= McAfrika =

Burger sold by McDonald's

The McAfrika was a hamburger sold by the fast food restaurant chain McDonald's in Norway and Denmark as a Limited Edition Olympic Games Burger. It attracted significant public criticism as a result of its name and the timing of its launch.

==Product==
The McAfrika sandwich contained beef, cheese, and tomatoes wrapped in pita bread. McDonald's claimed it was based upon an authentic African recipe.

==Public reaction==
The McAfrika was released in 2002, just as a major famine was occurring in Malawi, Zimbabwe, Mozambique, Zambia, Lesotho and Swaziland. The name of the burger was immediately criticized for being grossly insensitive, especially since it was released in Norway, one of the richest nations in the world.

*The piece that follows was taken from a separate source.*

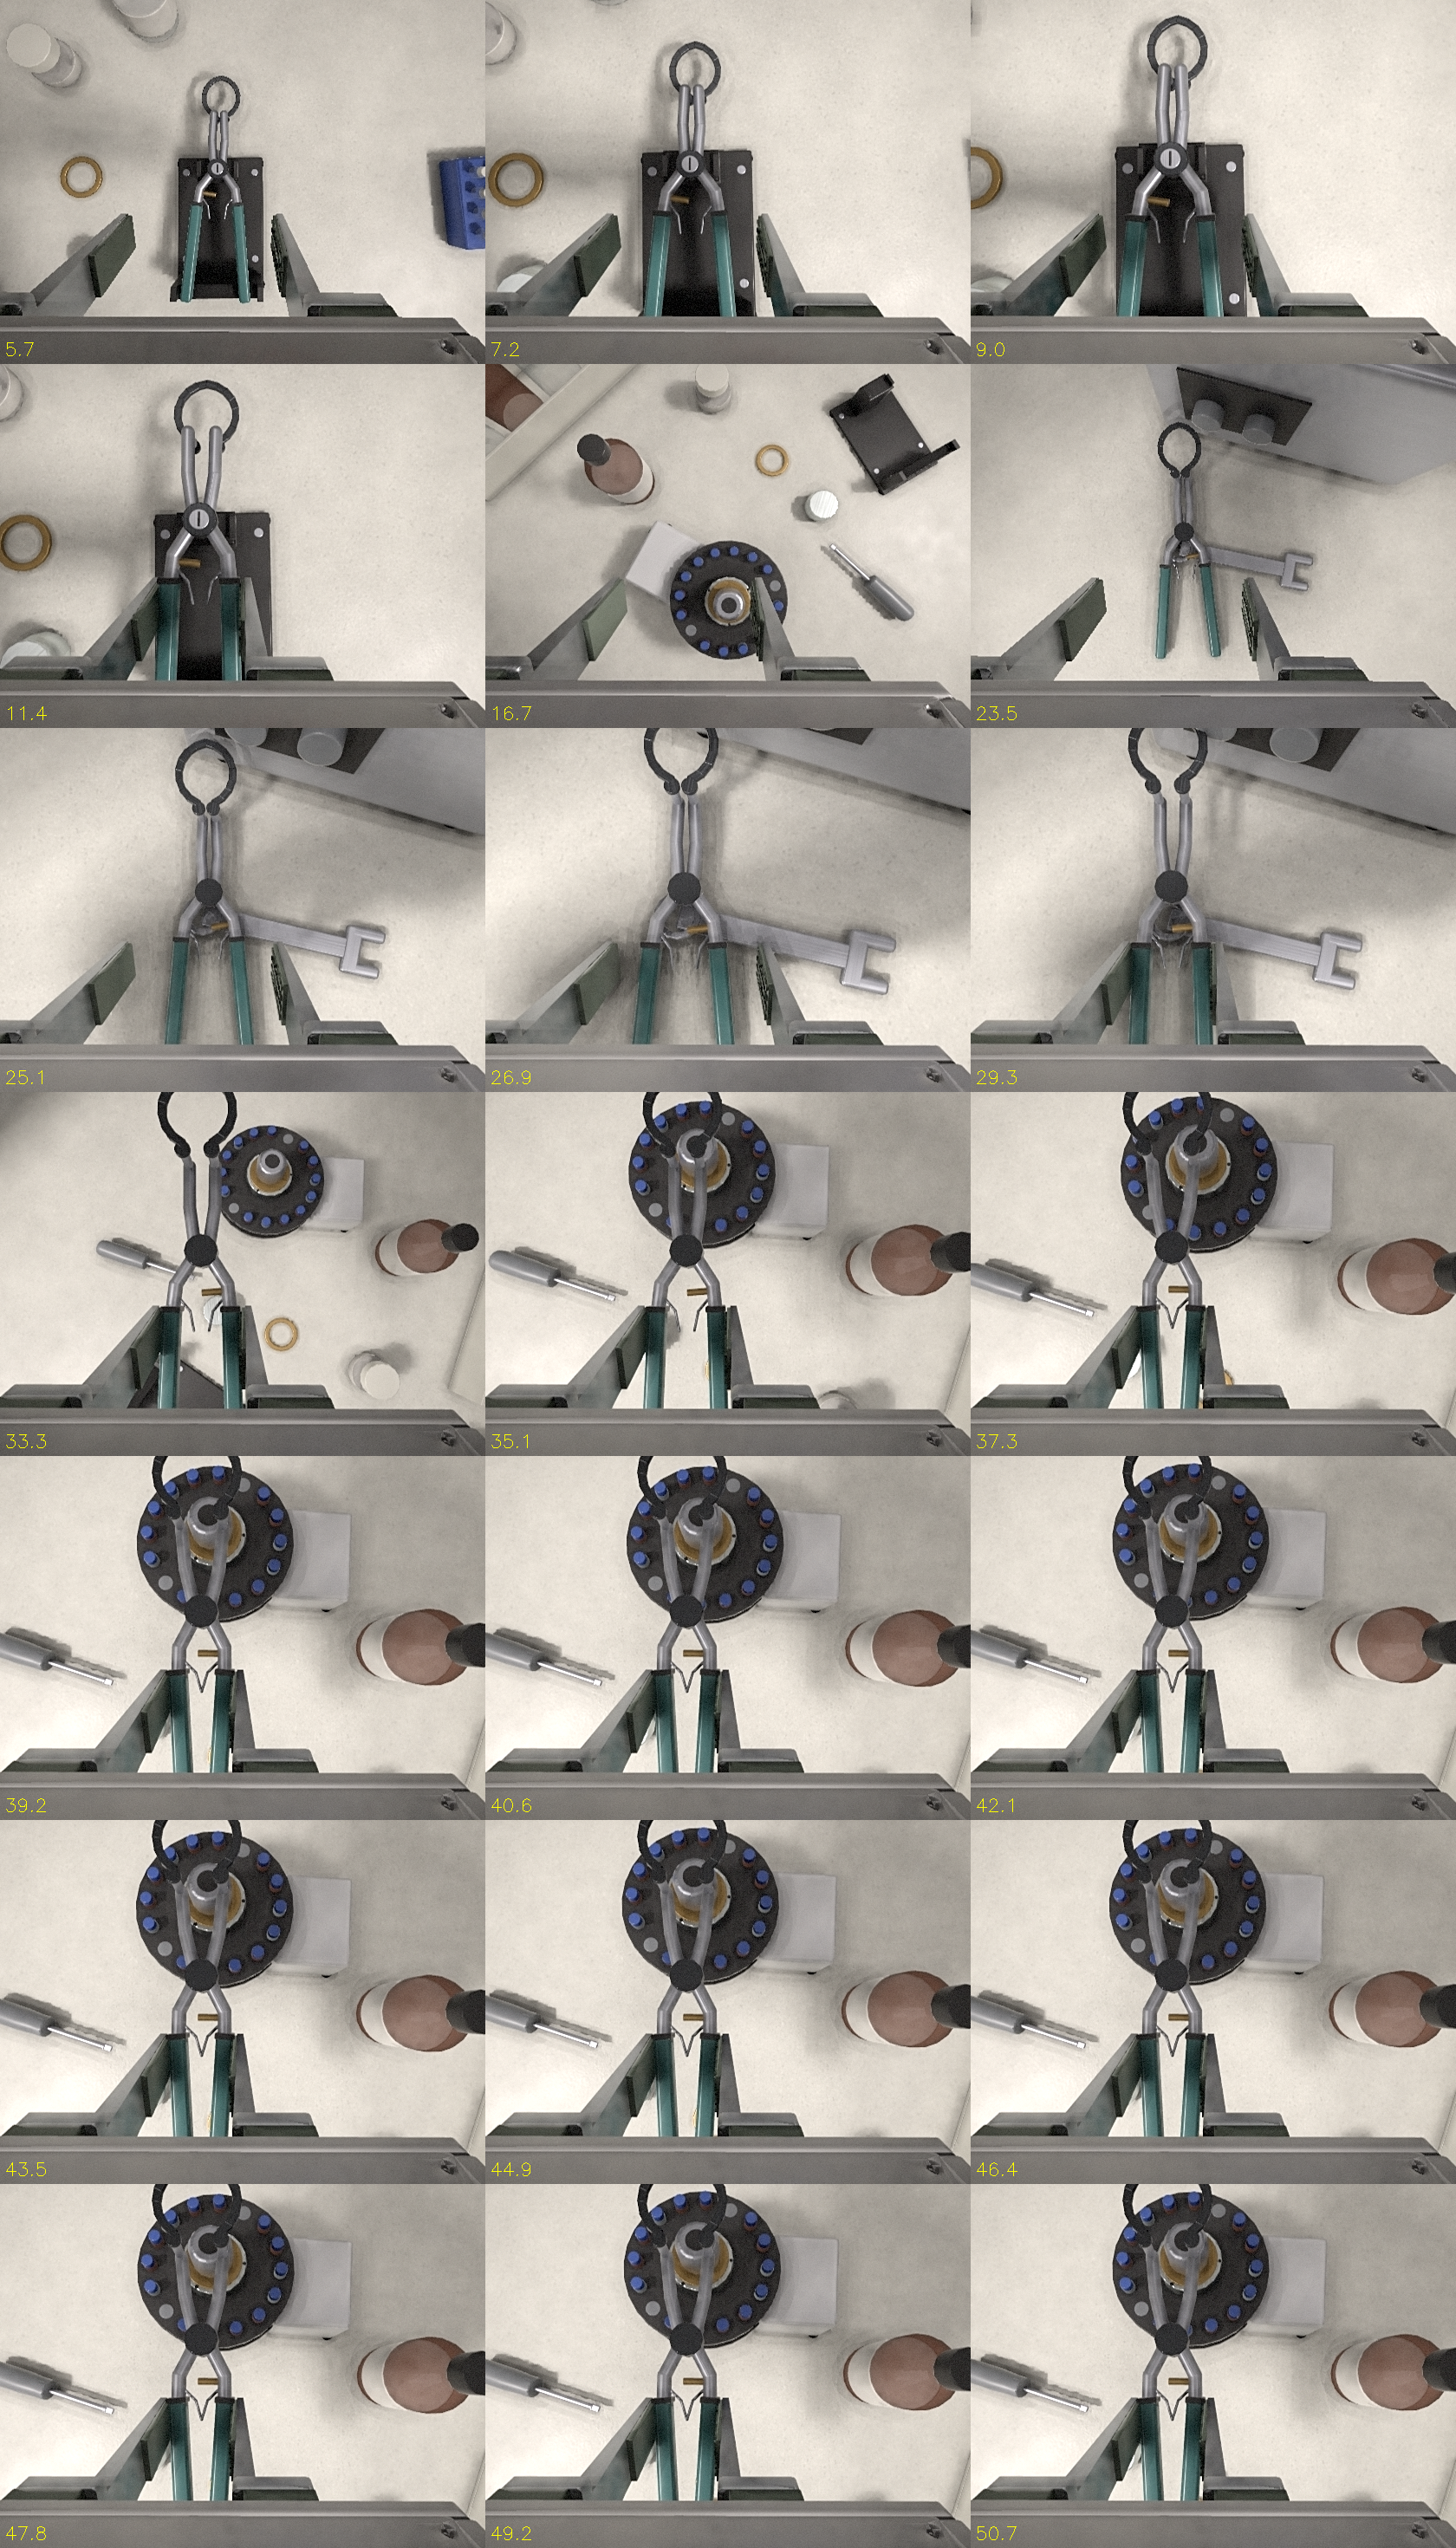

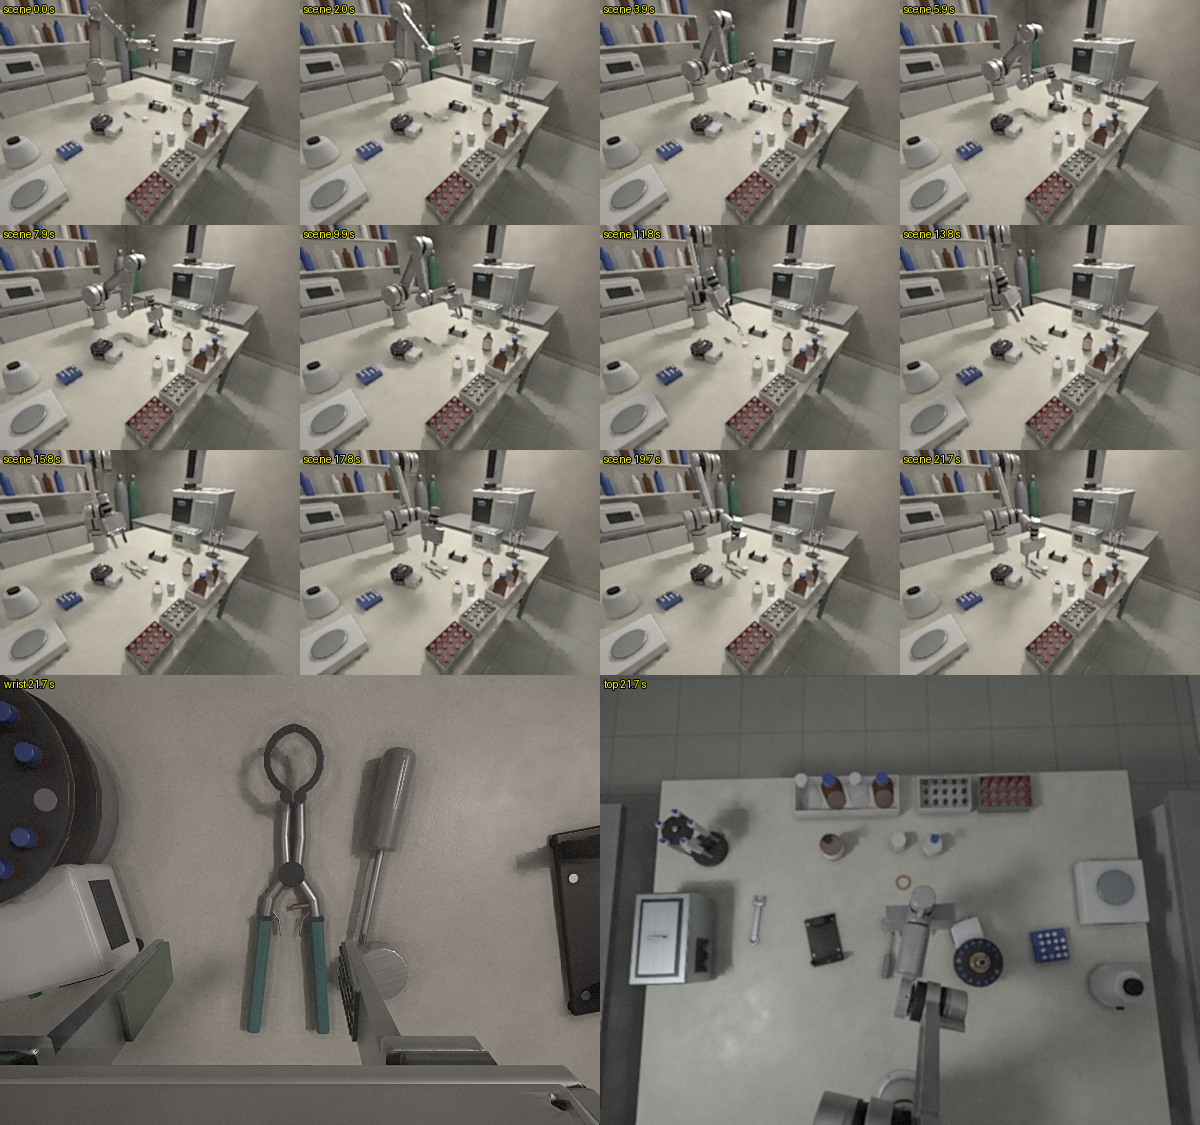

Norwegian Church Aid and the Norwegian Red Cross, which were both conducting humanitarian operations in southern Africa at the time, said that McDonald's decision was insensitive, crass and ill-considered. Linn Aas-Hansen said that "it's inappropriate and distasteful to launch a hamburger called McAfrika when large portions of southern Africa are on the verge of starvation." CARE Norway demanded that McDonald's withdraw the burger. In particular, Norwegian Church Aid protested the McAfrika burgers by giving out "catastrophe crackers" to customers entering Norwegian McDonald's outlets.

Support for McDonald's came from the organization African Youth in Norway who appreciated Africa's name being used in a positive manner instead of as a continent of war and poverty.

==McDonald's response==
McDonald's did not withdraw the burger, instead offering it until September 2002, just as planned in its campaign. However, as a conciliatory gesture, it allowed aid agencies to put up posters and donation boxes in McDonald's restaurants where the McAfrika was being sold. Furthermore, McDonald's spokesperson Margaret Brusletto apologized for the timing of the launch, saying "We acknowledge that we have chosen an unfortunate time to launch this new product."

==2008 re-launch==
The McAfrika was re-launched in 2008 to promote the 2008 Beijing Olympics for a short time, and attracted a similarly negative response.